IFTM Top Resa : Trois questions à Jean-Pierre Philibert, président de la Fédération des entreprises d’Outre-mer (Fedom)

Jean-Pierre Philibert, le président de la Fedom, au Salon international du tourisme IFTM Top Resa à Paris, le 26 septembre 2013
A l’occasion du Salon du tourisme IFTM Top Resa, la Fédération des entreprises d’Outre-mer a organisé le 26 septembre une table ronde intitulée « Tourisme et hôtellerie Outre-mer : le défi de la compétitivité ». Jean-Pierre Philibert, le président de la Fedom, répond à nos questions. 
Quel est le défi de la compétitivité pour le tourisme en Outre-mer ?
Jean-Pierre Philibert : "Nous attendons d’abord que le tourisme soit reconnu pour ce qu’il doit être, c'est-à-dire le premier vecteur du développement économique de nos Outre-mer. Nous avons la qualité de nos paysages, de nos plages, de la chaleur et du dynamisme de l’accueil, tout cela c’est important.  
Malheureusement le secteur du tourisme est totalement sinistré parce que nos concurrents sont des pays à bas salaires qui pratiquent des prix sur lesquels on ne peut pas s’aligner. Il faut donc que l’on retrouve de la compétitivité. Elle ne dépend pas que de l’Etat et d’une baisse des charges, mais cela dépend aussi de nous. Il faut que l’on clarifie ce que l’on veut, comme l’ont fait par exemple la Réunion et l’ensemble des îles autour qui ont redéfini le critère des Iles vanilles. Il va falloir dire très clairement quel type de tourisme nous souhaitons, comment on attire et fidélise les gens.

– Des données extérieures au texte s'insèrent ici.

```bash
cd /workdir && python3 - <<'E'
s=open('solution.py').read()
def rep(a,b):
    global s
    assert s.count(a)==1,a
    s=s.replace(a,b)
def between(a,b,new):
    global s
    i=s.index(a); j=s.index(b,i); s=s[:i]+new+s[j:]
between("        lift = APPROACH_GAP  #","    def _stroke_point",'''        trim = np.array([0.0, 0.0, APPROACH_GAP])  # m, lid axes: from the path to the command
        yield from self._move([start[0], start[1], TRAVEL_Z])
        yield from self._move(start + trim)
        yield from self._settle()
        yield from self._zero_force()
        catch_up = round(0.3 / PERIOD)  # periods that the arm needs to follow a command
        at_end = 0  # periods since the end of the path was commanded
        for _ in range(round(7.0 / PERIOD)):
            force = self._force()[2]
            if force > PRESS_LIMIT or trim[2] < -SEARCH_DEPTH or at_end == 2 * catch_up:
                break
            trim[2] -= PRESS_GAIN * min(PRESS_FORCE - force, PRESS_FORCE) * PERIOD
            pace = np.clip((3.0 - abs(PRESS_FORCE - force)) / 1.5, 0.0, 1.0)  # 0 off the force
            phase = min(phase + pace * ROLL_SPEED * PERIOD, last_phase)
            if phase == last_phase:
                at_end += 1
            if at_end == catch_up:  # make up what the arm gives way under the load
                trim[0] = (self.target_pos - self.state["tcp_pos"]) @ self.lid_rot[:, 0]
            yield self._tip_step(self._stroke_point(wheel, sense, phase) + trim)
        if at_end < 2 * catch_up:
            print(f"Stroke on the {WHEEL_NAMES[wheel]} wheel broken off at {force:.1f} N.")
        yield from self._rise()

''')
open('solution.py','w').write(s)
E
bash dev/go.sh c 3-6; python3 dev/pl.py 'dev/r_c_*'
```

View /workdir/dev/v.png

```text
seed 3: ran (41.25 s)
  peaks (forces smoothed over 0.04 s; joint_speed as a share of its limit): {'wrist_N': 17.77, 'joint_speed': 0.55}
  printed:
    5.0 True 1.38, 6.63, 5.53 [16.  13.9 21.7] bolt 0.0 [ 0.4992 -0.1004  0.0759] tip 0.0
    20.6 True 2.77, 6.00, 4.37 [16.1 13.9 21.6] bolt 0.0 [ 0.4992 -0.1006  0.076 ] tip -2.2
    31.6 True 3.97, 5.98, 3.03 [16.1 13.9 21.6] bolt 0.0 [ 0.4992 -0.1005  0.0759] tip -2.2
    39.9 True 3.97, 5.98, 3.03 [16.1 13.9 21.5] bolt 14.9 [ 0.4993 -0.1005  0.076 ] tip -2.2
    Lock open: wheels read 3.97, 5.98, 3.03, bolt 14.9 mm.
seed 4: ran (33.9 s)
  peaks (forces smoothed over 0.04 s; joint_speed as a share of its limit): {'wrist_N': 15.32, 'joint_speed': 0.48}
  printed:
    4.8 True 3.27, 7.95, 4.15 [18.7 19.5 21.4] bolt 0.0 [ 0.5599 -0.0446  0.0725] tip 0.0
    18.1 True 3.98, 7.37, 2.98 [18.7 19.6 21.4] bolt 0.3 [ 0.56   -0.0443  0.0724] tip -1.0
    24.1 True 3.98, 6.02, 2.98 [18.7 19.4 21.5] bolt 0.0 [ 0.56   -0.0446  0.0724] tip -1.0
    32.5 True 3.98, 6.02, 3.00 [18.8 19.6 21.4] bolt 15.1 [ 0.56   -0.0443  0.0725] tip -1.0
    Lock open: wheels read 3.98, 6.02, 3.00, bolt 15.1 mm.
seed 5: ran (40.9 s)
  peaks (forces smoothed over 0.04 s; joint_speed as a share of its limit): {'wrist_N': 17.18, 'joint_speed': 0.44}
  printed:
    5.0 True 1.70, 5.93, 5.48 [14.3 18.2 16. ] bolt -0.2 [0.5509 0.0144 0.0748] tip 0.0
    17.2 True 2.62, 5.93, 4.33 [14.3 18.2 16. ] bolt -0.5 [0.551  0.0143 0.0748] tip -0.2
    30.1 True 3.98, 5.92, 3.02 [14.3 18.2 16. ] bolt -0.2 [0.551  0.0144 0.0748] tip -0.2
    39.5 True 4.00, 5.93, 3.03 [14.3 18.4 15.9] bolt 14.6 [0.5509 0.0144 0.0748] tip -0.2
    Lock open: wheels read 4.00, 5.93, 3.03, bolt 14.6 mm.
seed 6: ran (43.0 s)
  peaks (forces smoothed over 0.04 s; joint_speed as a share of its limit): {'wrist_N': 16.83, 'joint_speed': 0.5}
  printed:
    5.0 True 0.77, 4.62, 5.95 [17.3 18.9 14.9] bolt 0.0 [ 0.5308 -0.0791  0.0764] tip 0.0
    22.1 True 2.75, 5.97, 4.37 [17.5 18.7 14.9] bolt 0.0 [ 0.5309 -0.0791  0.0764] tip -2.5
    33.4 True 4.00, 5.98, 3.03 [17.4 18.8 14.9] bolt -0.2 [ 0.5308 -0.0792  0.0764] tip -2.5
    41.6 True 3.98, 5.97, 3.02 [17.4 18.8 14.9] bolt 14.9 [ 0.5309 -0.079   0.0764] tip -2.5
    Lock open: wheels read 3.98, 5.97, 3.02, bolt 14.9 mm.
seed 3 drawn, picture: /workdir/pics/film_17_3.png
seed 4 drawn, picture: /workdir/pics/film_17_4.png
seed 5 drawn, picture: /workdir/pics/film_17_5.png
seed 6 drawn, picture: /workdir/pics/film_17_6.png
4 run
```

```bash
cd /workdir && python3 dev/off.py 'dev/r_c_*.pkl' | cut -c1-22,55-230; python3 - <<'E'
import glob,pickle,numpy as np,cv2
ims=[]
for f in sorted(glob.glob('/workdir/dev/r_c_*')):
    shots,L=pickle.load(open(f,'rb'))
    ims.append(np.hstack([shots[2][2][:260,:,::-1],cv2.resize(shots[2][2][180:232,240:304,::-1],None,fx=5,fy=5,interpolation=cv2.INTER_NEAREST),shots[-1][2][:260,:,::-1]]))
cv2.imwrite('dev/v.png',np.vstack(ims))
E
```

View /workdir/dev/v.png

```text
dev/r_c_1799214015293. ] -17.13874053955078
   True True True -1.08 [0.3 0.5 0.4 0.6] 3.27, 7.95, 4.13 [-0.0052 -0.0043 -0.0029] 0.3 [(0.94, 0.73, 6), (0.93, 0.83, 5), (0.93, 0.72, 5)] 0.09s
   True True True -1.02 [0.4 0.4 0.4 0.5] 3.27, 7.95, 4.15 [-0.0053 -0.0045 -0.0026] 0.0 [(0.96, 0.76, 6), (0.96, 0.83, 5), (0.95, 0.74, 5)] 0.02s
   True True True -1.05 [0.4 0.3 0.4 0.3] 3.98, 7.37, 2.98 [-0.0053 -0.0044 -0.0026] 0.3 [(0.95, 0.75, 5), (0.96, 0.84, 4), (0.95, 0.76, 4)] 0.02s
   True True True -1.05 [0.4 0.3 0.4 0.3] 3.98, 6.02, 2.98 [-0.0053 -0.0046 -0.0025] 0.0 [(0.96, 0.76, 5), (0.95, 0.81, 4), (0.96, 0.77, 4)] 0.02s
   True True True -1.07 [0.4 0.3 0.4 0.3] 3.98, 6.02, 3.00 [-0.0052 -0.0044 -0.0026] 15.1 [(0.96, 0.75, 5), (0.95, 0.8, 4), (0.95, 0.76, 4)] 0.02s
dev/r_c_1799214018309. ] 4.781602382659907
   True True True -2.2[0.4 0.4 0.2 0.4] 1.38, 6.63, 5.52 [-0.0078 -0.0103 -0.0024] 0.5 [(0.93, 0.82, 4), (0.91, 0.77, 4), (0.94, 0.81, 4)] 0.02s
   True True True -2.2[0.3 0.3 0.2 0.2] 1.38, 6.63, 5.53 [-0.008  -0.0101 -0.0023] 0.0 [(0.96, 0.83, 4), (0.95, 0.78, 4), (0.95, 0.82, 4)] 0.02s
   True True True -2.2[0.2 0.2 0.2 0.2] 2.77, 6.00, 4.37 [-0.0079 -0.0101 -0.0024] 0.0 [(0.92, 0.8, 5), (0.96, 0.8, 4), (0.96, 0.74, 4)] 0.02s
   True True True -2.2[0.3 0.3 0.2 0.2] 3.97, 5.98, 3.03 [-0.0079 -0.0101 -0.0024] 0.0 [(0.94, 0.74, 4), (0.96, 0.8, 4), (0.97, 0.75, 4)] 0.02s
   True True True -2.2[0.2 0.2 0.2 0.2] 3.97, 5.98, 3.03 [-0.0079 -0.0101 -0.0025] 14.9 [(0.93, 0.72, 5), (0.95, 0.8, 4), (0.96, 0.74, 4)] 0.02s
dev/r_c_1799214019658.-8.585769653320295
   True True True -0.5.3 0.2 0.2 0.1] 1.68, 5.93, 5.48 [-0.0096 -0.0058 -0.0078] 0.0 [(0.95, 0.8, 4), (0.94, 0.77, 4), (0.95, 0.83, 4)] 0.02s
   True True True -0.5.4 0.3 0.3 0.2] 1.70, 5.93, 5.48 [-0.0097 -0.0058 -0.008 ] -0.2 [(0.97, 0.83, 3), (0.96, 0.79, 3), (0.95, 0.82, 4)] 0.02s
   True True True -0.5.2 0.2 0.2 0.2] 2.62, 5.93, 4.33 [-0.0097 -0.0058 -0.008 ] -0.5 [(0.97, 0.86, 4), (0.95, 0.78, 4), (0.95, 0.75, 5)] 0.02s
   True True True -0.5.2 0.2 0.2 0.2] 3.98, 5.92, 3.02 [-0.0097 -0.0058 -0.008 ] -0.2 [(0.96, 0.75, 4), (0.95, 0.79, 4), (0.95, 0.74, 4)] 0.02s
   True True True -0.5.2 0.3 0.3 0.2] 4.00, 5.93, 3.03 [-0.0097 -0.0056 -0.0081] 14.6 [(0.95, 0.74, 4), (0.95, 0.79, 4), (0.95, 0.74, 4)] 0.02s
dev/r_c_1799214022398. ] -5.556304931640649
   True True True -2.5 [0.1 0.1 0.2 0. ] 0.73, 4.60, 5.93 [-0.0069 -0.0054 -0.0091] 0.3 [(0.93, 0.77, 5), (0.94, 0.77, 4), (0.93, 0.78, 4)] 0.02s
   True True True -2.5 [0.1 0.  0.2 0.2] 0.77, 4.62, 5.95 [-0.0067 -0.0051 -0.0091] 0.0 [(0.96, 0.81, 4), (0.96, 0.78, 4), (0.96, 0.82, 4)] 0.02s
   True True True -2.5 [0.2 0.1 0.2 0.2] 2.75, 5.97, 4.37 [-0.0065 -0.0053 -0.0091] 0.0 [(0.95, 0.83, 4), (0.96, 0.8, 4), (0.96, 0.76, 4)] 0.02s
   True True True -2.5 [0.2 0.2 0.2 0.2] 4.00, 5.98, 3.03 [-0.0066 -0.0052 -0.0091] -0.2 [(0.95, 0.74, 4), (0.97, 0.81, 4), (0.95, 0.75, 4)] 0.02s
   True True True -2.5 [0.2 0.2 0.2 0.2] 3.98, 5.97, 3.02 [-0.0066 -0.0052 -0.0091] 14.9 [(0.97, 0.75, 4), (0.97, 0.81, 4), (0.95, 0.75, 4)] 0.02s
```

Il faut aussi que nous ayons un dialogue avec les élus locaux et régionaux pour leur demander quelle est leur conception du tourisme, et lever des obstacles. Un exemple, en Martinique il y a le problème d’un certains nombre d’hôtels qui n’ont pas accès à la plage. Il faut donc que sur l’environnement il y ait un dialogue.
Ensuite il y a un volet avec le gouvernement. Le président de la République s’est engagé sur un plan pluriannuel, le premier ministre a rappelé que le tourisme est un grand facteur de développement, donc chiche, mettons-nous autour de la table avec le ministre des Outre-mer et les élus et examinons les voies et les moyens."
 
Vous dites que le secteur du tourisme est « sinistré » dans les Outre-mer. Vous ne pensez pas que c’est un peu fort comme qualification ?
Jean-Pierre Philibert :
 "Bien sûr tout cela est variable selon les territoires mais il suffit d’aller voir en Martinique par exemple, c’est assez cataclysmique. Il ne se passe pas de mois sans qu’on annonce une fermeture. Cela nous préoccupe. Nous avons perdu un grand nombre de chambres hôtelières depuis des années et nous constatons que l’offre s’est raréfiée. Faute de compétitivité. A la Fedom nous en faisons une grande cause."
 
Qu’attendez-vous de l’Etat ?
Jean-Pierre Philibert : "
Je pense d’abord que les aides et la fiscalité doivent être recentrées. Ce qui est prioritaire aujourd’hui ce n’est pas forcément la construction d’établissements nouveaux, mais c’est la réhabilitation d’établissements anciens. Nous avons des carcasses hôtelières sur un certain nombre de nos plages, en Guadeloupe, en Martinique, en Polynésie française… La résolution de ce problème est une priorité. Il faut redonner de l’attractivité à nos bords de mer, et dans ce cadre recentrer les aides fiscales.
Par ailleurs il faut réduire le coût du travail. C’est impératif. Cela veut dire entre autres mettre en place la vraie saisonnalité, avec une reconnaissance de la saisonnalité de nos activités.
Dans l’hôtellerie en Outre-mer il y a aussi beaucoup de personnes âgées et il faudrait peut-être un grand plan de départ à la retraite de ces personnes qui sont fatiguées de l’hôtellerie, qui est un métier pénible, pour permettre aux jeunes formés dans nos lycées hôteliers de venir occuper des emplois. Il faut arrêter avec le drame du départ de la jeunesse insulaire qui fait que les jeunes les mieux formés s’en vont pour ne pas revenir.
Enfin il y a la question de la compétitivité. Il faut régler une fois pour toutes le problème de la dette fiscale et sociale, sujet certes sensible, et baisser les charges de manière ciblée car le coût du travail est trop élevé. Il faut dire à l’Etat, pas nécessairement "plus d’argent", mais de l’argent d’une manière ciblée sur ce secteur."